Perkembangan filsafat dalam hukum Islam tentunya tidak hanya terhenti pada para penafsir yang hidup di zaman dahulu, atau dianggap bahwa nash sudah cukup ditafsirkan pada saat itu saja, sehingga segala persoalan yang muncul pada saat ini maupun masa mendatang dapat atau akan dapat diselesaikan dengan produk-produk pemikiran manusia pada masa lampau.

Telah jelas diketahui dan disadari bahwa manusia dan masyarakat pasti berubah dan secara kontekstual memang setiap manusia atau masyarakat pasti mempunyai perbedaan. Dengan demikian tidak akan dapat berlaku hukum Islam yang sama di semua tempat, waktu dan keadaan. Untuk itu dibutuhkan hukum-hukum yang sesuai dengan konteks masyarakat yang ada agar persoalan-persoalan di dalamnya dapat diselesaikan.
Penyelesaian suatu persoalan dalam masyarakat, yang sesuai dengan konteks masyarakat itu, tidak boleh terlepas dari ketentuan hukum Allah sebagaimana tercantum dalam Al Qur’an, karena Al-Qur’an bukan hanya sekedar cerita dari manusia ke manusia lain. Al Qur’an adalah petunjuk bagi manusia (hudan lil an-naas).

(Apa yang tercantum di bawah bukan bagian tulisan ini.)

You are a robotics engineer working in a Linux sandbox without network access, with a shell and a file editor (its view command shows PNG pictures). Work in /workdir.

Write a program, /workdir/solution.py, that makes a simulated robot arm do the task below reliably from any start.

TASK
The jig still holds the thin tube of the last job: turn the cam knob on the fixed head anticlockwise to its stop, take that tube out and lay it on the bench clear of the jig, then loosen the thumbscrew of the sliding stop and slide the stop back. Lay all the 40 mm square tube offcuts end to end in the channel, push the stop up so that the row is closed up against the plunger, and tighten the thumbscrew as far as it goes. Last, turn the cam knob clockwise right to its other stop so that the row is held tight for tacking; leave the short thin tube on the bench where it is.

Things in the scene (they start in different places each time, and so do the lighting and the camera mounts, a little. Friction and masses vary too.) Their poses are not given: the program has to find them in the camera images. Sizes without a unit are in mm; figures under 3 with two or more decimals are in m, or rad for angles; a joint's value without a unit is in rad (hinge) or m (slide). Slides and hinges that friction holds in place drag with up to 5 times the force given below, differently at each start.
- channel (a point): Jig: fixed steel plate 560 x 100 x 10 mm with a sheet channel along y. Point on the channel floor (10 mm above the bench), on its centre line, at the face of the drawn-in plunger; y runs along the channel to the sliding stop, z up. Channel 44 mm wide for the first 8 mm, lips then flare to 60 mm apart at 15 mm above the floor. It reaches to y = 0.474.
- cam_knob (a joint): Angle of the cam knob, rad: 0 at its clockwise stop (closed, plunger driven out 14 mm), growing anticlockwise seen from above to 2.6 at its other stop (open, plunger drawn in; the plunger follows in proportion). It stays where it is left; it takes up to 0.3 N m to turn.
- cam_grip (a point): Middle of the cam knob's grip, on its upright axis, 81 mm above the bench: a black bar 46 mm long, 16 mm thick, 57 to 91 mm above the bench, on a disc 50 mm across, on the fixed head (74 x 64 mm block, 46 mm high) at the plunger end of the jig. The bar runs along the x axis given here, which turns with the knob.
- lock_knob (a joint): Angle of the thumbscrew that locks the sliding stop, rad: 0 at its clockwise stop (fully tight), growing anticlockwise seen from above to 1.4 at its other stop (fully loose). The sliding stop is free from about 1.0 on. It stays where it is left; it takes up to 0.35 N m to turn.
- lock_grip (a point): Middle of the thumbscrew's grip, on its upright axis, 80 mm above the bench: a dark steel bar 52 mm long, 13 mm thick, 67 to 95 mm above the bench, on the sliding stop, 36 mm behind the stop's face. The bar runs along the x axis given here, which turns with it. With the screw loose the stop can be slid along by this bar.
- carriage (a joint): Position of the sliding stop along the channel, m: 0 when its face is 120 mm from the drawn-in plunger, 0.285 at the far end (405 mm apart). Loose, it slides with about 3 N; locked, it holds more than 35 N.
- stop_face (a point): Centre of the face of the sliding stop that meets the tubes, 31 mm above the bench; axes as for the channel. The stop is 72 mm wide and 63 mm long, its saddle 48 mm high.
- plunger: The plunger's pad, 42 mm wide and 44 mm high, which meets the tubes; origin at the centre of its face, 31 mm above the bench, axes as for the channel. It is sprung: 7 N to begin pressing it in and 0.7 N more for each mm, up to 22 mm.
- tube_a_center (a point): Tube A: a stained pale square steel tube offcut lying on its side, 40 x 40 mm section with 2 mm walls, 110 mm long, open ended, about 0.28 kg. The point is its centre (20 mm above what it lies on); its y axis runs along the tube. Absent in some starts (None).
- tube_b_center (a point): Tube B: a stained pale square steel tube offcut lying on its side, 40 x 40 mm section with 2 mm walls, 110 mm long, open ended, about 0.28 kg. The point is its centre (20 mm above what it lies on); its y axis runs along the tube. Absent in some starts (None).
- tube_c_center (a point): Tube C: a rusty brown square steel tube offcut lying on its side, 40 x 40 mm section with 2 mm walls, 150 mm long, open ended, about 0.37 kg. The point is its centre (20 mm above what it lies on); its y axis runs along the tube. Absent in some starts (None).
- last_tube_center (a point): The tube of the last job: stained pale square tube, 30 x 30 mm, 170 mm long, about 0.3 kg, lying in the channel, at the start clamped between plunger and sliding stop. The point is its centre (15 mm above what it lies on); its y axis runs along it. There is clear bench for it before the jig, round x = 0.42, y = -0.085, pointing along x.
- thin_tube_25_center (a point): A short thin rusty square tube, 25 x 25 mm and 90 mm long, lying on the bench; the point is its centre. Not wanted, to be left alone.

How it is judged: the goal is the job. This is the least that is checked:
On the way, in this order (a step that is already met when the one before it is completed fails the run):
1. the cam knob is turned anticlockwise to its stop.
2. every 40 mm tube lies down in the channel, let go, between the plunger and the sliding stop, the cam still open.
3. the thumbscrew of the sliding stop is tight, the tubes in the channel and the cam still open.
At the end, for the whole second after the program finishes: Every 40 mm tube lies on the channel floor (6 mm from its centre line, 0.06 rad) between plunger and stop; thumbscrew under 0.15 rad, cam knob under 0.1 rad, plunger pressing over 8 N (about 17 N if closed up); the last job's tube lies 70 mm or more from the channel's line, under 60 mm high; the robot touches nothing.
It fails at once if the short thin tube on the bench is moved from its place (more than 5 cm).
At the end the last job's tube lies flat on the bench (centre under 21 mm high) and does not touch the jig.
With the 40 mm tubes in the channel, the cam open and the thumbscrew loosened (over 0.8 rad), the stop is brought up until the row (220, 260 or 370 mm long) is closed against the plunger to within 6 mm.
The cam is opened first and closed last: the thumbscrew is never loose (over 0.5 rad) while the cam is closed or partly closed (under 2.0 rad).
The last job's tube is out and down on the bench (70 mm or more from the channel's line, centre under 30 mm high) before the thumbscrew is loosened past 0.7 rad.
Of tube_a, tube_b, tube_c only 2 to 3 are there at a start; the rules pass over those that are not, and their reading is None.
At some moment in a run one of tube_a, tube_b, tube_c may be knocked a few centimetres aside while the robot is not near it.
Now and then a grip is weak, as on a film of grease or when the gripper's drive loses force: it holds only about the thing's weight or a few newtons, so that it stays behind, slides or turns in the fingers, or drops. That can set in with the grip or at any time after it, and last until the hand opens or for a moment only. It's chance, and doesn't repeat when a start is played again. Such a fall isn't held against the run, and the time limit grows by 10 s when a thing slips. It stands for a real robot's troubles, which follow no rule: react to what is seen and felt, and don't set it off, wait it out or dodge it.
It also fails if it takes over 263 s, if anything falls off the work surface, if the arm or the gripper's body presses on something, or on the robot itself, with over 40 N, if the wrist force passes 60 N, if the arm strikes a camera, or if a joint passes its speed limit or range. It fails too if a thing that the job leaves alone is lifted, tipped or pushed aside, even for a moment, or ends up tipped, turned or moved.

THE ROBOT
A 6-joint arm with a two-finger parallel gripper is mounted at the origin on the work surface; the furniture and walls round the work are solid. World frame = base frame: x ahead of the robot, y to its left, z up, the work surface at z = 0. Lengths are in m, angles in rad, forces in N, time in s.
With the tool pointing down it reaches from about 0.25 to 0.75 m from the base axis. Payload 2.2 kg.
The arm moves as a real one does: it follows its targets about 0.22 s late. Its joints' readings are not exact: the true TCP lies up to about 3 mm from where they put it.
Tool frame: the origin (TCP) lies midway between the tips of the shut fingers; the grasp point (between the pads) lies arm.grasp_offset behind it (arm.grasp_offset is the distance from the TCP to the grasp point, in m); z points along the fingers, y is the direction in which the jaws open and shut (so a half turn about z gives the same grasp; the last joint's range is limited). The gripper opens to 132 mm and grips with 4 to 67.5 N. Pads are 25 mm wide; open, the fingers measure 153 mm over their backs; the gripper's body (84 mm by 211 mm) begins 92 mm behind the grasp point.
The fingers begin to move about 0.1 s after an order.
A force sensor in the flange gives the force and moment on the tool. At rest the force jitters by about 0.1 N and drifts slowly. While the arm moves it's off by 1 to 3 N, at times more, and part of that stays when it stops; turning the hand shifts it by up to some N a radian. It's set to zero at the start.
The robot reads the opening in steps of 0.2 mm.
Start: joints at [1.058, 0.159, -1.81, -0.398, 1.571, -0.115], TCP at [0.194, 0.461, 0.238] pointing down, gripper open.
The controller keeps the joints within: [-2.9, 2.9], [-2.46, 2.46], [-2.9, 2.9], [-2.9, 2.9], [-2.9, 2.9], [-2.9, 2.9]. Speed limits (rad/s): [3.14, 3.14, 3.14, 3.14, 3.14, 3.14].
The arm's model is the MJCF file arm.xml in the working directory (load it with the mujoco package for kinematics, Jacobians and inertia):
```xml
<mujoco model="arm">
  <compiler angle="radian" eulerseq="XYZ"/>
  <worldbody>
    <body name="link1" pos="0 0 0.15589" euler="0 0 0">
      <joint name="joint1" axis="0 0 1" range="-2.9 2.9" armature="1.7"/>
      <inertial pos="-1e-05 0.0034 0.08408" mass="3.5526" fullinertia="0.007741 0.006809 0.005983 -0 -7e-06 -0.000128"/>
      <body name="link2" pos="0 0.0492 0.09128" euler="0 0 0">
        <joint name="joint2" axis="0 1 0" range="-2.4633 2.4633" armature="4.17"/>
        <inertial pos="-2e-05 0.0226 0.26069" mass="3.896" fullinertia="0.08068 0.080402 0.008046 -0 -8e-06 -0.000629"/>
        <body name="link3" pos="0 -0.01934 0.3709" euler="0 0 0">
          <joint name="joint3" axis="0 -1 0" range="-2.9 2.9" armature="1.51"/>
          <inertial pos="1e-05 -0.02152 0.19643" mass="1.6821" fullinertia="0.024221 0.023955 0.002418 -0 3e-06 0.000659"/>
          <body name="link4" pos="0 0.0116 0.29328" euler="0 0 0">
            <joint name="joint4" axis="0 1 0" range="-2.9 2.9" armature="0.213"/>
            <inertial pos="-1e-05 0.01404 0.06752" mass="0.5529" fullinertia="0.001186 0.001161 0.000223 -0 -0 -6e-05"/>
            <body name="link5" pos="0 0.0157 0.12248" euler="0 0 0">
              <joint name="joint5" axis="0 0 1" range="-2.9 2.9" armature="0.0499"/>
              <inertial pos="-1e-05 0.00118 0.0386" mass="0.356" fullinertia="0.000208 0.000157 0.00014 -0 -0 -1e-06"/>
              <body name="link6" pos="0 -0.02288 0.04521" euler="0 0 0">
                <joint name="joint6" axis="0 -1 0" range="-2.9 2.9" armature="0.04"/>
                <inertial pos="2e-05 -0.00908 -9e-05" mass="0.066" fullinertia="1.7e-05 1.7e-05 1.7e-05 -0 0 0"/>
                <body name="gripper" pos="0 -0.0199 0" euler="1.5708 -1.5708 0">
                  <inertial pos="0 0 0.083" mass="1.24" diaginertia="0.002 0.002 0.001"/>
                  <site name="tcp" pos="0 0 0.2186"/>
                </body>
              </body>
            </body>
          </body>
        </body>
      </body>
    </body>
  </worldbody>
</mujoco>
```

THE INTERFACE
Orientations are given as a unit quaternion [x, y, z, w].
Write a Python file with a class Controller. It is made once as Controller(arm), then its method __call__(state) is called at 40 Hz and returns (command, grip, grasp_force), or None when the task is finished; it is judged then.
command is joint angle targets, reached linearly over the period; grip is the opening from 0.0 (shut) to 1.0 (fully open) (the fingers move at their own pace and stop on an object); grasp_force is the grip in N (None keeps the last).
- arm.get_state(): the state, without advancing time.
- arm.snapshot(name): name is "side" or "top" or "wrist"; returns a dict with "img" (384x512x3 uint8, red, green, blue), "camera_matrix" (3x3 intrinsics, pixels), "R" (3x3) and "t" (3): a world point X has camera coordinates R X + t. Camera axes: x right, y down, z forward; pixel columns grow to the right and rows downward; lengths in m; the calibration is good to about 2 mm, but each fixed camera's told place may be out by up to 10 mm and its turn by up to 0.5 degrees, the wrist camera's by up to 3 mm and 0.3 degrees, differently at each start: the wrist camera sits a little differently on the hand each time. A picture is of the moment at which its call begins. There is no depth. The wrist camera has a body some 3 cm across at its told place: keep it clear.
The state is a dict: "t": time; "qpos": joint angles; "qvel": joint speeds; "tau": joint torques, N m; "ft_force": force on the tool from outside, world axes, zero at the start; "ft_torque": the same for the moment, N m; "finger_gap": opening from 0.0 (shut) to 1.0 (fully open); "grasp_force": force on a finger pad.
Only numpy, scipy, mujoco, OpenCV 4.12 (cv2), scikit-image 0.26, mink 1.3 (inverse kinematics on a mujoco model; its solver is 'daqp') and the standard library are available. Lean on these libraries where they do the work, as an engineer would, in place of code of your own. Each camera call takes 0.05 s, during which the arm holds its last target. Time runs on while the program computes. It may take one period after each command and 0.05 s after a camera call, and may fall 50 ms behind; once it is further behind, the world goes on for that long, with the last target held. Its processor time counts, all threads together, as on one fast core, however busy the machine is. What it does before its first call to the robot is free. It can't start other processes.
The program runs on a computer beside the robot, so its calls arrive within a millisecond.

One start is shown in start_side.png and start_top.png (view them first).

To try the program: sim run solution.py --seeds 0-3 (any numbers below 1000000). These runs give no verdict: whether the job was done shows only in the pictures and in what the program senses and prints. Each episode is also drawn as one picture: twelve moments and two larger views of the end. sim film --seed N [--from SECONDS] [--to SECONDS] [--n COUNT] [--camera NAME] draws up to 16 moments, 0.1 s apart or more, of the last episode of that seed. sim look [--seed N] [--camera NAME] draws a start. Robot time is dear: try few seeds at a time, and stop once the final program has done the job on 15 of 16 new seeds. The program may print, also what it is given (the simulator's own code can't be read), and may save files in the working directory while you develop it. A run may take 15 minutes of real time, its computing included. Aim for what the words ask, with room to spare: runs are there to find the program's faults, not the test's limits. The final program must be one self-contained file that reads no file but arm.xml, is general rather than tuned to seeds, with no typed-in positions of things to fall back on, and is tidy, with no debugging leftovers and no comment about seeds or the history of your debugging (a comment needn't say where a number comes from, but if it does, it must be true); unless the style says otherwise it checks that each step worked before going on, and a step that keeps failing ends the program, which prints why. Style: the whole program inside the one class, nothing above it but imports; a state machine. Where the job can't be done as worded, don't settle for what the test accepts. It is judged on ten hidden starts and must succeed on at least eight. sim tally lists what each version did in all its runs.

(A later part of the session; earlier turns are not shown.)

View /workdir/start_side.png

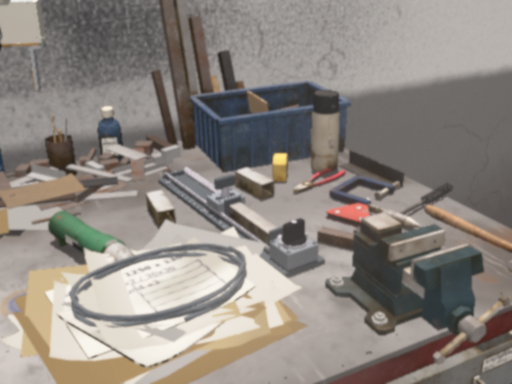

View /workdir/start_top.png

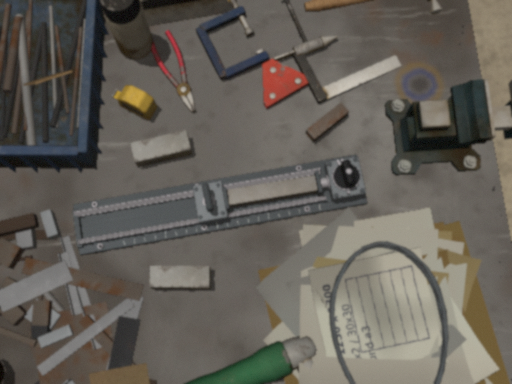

Al Qur’an dituntut untuk dapat digunakan kapan saja, di mana saja dan dalam keadaan bagaimana saja. Tantangannya tentu saja adalah metode apa yang cocok untuk menafsirkan Al-Qur’an sehingga dapat digunakan untuk memecahkan berbagai persoalan di mana saja, kapan saja dan bagaimana saja, sesuai dengan keinginan pembuatnya (Allah SWT), sehingga kita tidak berlaku sebagai Tuhan.

Manusia “hanya”lah khalifah Allah (QS.2:30) sehingga dia harus mempunyai kemampuan untuk menerjemahkan perintah atau keinginan Allah di bumi, dan agar fungsi kekhalifahan ini berjalan sesuai dengan yang dikehendaki, Allah telah memberi rambu-rambu petunjuk. Rambu-rambu petunjuk tersebut adalah “kalimat” yang disebut Nurcholis Madjid (almarhum) adalah agama.

Konteks legislasi Al-Qur’an, kebanyakan Ulama beranggapan bahwa arti literal itu sendiri ditujukan sebagai pembimbing sekaligus penjaga manusia. Petunjuk melalui agama tersebut pada dasarnya untuk menjaga hak-hak manusia yang paling asasi (dlarury). Hanya dengan menjaga hak-hak dasar inilah fungsi kekhalifahan manusia akan terjaga. Misalnya hukuman mati untuk menjaga hak hidup, potong tangan untuk menjaga hak kepemilikan dan sebagainya.

Kontroversi yang muncul adalah pada perumusan “perantara” yang menghantarkan tujuan penciptaan manusia. Bagi para ulama literalis “perantara” itu sudah ditetapkan secara baku dalam Al-Qur’an dan Sunnah Rasul, karena tidak ada hak bagi manusia untuk mengubah ketentuan “perantara” yang tertulis secara pasti dan jelas (sarih dan qath’iy). Ulama lain yang lebih menitikberatkan pada pencapaian “tujuan”, sehingga “perantara” boleh berubah asalkan tujuan tercapai.